Each year on the Sunday after Trinity Sunday, I open my vesting closet with a smile and comb through all of my vestments until I reach a small hanger that holds a single and specific stole. The stole is green and embroidered on each end with a Celtic knot. It was a gift from St. John’s, Roanoke parishioners Walter and Sara Miller after we’d traveled with a parish group on pilgrimage to Ireland in 2011. It is my favorite stole, due to the givers, the gift, and the embroidery, which symbolizes—like Jesus’ metaphor of the vine in John 15—our interconnectedness with God and one another.

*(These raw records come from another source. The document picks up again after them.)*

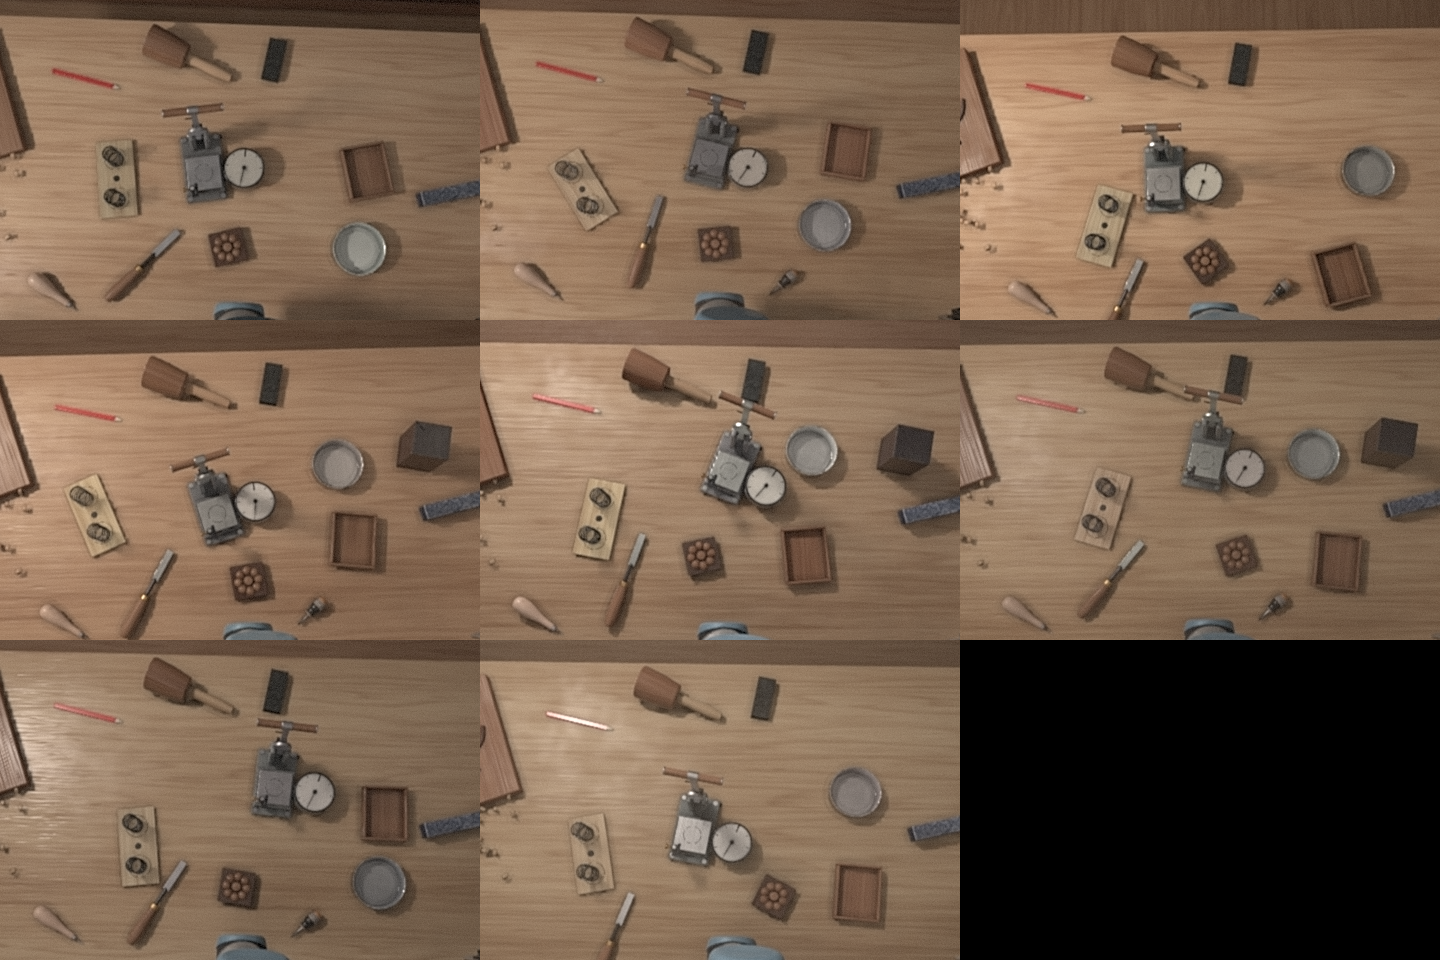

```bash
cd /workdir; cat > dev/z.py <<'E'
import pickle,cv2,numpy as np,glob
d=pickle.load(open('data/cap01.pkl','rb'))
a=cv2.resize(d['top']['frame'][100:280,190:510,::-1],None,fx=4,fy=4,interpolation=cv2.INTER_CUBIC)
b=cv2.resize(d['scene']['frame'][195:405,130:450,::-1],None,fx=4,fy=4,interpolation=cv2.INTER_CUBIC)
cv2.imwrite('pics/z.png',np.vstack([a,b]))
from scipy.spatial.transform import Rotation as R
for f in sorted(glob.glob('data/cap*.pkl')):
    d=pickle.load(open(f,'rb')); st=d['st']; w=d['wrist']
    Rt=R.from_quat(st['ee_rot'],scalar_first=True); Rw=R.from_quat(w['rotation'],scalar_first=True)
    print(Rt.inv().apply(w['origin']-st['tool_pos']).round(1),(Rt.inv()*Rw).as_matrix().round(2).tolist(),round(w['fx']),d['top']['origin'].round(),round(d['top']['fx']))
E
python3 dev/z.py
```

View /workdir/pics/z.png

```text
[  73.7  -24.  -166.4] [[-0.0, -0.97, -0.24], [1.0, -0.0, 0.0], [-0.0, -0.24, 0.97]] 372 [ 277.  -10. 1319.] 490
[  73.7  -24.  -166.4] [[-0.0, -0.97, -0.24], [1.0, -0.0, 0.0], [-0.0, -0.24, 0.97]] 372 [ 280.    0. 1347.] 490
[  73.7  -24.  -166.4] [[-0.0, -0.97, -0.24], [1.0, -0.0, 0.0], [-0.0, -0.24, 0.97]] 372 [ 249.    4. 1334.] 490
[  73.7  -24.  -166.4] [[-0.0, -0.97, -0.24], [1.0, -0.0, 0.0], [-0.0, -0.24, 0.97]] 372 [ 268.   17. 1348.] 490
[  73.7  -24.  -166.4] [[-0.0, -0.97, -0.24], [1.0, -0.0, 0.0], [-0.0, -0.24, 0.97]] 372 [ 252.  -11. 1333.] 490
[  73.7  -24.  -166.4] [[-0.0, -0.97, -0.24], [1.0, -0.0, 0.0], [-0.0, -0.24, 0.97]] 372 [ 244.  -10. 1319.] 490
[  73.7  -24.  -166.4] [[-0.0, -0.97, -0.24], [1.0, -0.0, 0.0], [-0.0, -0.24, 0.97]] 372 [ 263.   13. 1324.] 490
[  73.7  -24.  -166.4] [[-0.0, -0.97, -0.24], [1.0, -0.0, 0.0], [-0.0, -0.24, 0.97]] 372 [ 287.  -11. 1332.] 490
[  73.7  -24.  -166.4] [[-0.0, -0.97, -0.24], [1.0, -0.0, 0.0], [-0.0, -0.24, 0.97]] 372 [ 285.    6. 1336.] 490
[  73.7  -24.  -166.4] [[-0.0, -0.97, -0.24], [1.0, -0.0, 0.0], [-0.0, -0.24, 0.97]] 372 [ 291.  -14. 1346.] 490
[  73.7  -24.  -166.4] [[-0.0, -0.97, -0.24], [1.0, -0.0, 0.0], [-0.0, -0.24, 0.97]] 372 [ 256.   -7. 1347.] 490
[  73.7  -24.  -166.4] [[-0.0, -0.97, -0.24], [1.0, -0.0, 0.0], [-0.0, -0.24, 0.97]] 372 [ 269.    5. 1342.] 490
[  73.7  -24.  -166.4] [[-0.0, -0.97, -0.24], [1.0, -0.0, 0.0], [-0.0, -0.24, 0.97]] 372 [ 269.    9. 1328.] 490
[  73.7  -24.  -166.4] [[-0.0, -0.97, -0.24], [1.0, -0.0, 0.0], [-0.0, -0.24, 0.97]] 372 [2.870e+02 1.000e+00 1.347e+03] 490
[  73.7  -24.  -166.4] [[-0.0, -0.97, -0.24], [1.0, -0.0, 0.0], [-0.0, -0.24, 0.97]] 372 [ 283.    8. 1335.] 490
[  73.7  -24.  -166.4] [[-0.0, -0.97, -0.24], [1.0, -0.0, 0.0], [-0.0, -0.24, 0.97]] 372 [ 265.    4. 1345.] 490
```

I also like the stole because its annual reintroduction into my worship wardrobe marks the beginning of “ordinary time.”
The church year is divided into liturgical seasons, and each season has an important and particular theological and spiritual emphasis. The season of Advent is anticipatory. It readies us for the coming of Christ, both in remembrance of the Nativity and in preparation for Jesus’ return at the consummation of all things. The Christmas season is a twelve-day celebration of the Incarnation. The Epiphany season encourages us to walk through the world with eyes open to both the mundane and miraculous presence of God. Lent is the season of penitence, as we vulnerably and honestly examine our lives, expressing contrition for our errors and laboring to repair things we have damaged or neglected. The season of Easter is the fifty-day joyous exaltation of the Resurrection of Jesus, with its ultimate defeat of death and promise of eternal life for us all. The Easter season ends with the arrival of the Holy Spirit on Pentecost, immediately after which we observe Trinity Sunday, the one day of the year in which we wrestle mightily with the doctrine of Father, Son, and Holy Spirit.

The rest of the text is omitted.